Got a Premise? Good! Here’s What to Do Next.

Creating the idea for a show or movie starts the honeymoon period of creativity, but it will soon dissipate unless you know how it will end.

The bridge between your premise and your ending is where the bulk of your story will grow. Feed it! (Photo by Cody Hiscox on Unsplash)

Coming up with a premise is half the equation for a good story. The other half is coming up with the ending, and I argue that this needs to happen sooner rather than later because, well, the hardest part of writing your story is coming up with a satisfying ending.

Some people like to classify writers as pantsers and plotters. If you don’t know, pantsers are people who write by the seat of their pants (i.e., with little to know planning before they start writing), whereas plotters are people who meticulously plot out a story before starting to write it. Most of us are somewhere in between, but wherever you are there should be two things that you need to know before you start cranking out that first draft.

First, you need to know where the reader will enter the story. How does it begin? What is the world-building that needs to happen to draw the audience into the story? Who am I going to be following and, quite frankly, why should I care about this person/protagonist? This is usually tightly coupled with the premise of the story, and is the one thing both novice and veteran writers tend to be the best at. 

The second thing you need to know is how the story will end. Now, Stephen King has famously said that knowing how your story ends is like having the icing before eating the cake, but I don’t think this is good advice. All writing should be adding momentum toward a specific conclusion; stories are, after all, mutable, and must end sometime and somehow. If you don’t know how your story is going to end, then you don’t really know what your story is about.

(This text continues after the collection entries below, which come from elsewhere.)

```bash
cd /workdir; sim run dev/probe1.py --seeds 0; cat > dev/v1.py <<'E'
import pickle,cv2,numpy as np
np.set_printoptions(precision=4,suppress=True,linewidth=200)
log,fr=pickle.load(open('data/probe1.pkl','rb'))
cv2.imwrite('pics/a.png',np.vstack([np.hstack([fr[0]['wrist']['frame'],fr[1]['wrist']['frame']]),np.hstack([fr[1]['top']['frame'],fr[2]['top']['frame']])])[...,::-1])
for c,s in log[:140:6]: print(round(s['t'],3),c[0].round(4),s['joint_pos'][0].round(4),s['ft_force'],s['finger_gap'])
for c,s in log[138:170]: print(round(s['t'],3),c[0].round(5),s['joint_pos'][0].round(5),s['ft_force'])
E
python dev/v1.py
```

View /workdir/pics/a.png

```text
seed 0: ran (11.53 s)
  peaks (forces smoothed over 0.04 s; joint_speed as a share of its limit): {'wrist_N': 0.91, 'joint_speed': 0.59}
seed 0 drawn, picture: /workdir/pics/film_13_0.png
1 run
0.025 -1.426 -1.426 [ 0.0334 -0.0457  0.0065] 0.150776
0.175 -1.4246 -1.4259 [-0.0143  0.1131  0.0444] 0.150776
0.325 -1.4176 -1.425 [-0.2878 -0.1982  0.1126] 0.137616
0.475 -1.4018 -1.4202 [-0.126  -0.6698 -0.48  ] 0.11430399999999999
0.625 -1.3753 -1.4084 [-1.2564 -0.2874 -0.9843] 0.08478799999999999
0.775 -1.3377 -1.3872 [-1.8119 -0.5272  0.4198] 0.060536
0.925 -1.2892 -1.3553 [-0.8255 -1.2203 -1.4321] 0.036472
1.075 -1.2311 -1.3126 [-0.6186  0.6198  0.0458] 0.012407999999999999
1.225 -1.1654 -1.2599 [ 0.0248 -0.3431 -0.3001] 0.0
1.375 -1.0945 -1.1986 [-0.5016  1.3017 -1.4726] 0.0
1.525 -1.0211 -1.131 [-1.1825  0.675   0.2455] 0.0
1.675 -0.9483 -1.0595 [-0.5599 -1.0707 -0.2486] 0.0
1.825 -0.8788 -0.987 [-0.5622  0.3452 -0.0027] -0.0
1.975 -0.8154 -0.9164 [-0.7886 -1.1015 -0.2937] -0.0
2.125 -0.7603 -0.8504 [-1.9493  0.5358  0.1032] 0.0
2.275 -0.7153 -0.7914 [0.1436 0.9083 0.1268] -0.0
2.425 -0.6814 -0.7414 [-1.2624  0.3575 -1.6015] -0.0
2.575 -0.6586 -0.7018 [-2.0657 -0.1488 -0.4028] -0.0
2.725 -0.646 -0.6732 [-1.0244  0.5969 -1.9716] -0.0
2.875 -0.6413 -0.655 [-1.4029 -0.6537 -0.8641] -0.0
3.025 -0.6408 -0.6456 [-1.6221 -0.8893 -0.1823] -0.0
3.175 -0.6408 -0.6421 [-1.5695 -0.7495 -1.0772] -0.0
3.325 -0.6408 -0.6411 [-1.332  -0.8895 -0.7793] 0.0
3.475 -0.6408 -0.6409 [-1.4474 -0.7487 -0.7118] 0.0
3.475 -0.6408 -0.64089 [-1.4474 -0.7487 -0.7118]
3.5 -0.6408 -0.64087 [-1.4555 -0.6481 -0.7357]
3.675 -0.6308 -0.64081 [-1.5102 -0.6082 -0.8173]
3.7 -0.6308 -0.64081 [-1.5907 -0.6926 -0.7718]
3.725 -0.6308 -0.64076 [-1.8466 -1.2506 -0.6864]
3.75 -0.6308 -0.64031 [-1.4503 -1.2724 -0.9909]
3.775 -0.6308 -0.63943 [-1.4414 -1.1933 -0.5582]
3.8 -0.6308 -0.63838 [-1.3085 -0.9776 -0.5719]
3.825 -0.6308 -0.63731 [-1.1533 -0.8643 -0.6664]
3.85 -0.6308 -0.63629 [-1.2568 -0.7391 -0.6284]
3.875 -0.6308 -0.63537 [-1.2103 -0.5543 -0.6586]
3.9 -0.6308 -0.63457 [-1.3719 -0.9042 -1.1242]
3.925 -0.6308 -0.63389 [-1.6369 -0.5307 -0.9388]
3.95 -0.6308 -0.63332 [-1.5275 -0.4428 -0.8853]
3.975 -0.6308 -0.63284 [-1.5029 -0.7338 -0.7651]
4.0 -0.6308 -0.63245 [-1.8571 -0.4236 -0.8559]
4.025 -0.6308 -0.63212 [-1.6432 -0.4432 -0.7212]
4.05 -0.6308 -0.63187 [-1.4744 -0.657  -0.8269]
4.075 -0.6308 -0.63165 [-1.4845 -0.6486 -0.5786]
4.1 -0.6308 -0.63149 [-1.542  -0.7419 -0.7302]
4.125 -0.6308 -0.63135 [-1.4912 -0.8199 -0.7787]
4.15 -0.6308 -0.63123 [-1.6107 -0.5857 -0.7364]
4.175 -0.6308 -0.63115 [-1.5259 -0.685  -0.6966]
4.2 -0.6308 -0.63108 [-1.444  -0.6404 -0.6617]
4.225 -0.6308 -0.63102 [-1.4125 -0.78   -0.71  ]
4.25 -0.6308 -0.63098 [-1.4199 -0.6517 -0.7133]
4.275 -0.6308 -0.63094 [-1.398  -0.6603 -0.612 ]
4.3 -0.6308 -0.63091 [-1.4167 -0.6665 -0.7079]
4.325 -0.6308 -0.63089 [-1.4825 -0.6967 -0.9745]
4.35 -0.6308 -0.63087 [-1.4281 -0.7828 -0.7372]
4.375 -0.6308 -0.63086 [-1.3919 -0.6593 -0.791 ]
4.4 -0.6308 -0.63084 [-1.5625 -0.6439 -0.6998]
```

Knowing how your story will end gives you a direction to face while you are writing. 

All scenes, dialogue, and plot points can now be oriented toward taking the characters from an original state to an end state. 

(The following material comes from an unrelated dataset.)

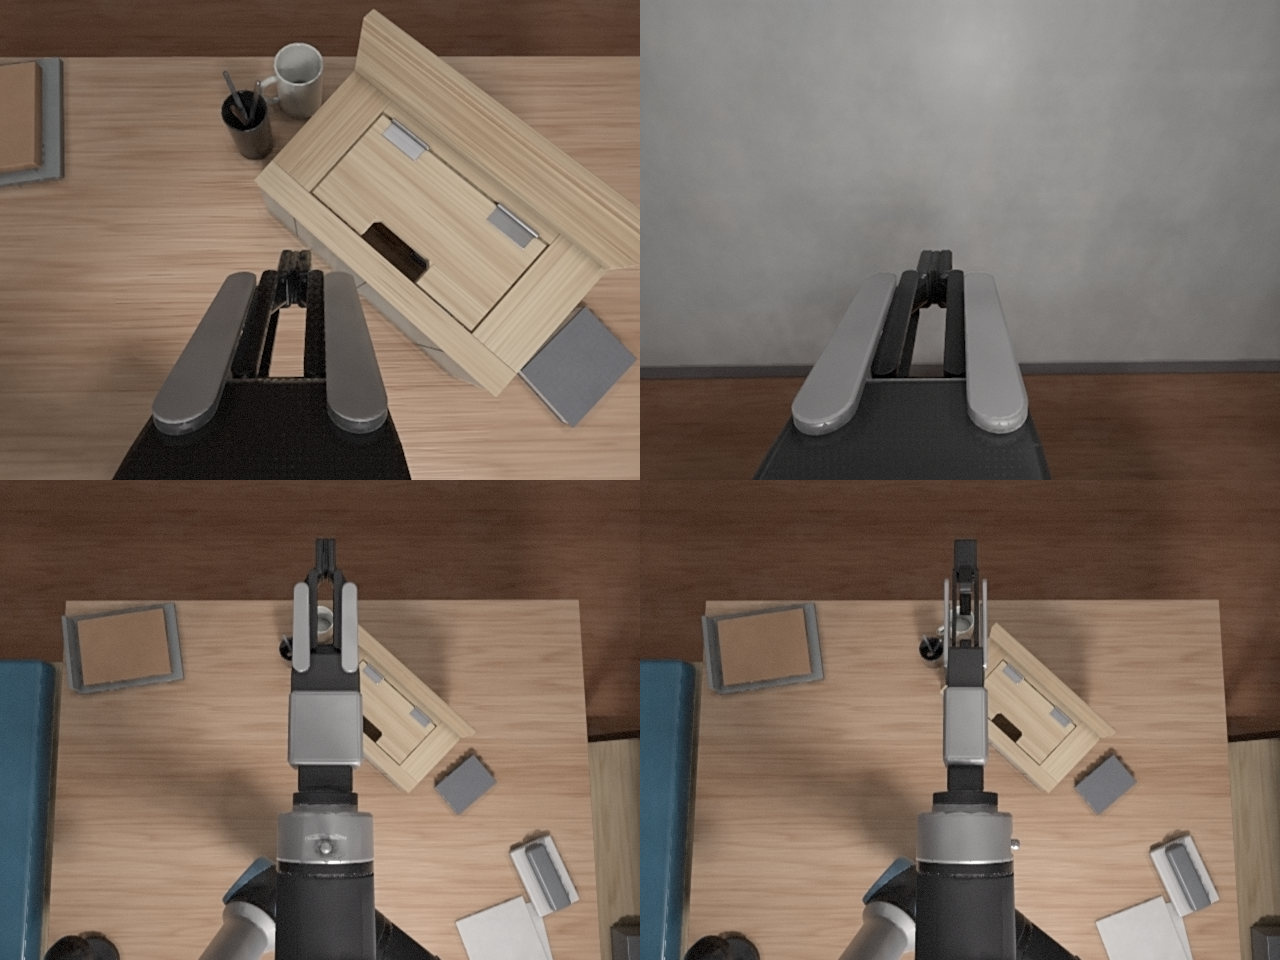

Photo by Chris Lawton on Unsplash

As stories are about change, knowing how change will occur — in the environment, in the societies, in the individuals — will better guide each scene as you write them. 

Additionally, it’s easier to analyze whether a scene is important or not if you know how far along the story’s journey it is — and you can’t know that unless you know how the journey ends.

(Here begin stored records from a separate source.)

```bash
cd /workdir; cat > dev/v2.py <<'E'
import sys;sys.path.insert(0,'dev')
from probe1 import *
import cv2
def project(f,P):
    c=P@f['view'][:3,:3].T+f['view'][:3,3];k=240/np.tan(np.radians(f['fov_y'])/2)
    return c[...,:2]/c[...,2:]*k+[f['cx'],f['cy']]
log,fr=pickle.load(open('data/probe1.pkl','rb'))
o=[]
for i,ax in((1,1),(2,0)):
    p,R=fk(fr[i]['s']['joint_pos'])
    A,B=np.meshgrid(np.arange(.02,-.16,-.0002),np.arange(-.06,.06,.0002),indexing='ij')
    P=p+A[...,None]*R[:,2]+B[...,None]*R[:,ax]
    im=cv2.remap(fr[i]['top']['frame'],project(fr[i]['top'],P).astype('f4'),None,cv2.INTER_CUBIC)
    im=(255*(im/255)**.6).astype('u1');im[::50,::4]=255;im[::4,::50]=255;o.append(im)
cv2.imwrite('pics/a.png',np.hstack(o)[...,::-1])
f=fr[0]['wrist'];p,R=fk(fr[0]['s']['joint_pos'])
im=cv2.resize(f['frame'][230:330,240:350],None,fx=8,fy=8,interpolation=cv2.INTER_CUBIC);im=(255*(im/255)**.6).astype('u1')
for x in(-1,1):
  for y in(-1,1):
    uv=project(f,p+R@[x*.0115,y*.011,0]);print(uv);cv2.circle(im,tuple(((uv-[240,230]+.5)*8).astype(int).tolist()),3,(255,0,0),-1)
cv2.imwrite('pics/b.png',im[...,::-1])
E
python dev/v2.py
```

You might think that knowing how the story ends is detrimental to your creativity. I promise it’s not. It just takes practice getting into your characters’ heads in the moment they are currently in. 

Think of it like being an actor: you’ve already read the script; you know how the story ends; you know what will ultimately happen to your character. 

Armed with this knowledge, you can now perform in ways that offer contrast, irony, hypocrisy, and metaphor throughout the story. These are the tools of a great actor as much as they are the tools of a master storyteller. 

Finally, if you know how the story ends, you can write a better first draft.

The next time you come up with a concept for a story, challenge yourself to work on the ending. How could you provide an emotionally adventurous closure to the premise that you have created? 

Figure out where you want to end up, then you can focus on enjoying the journey.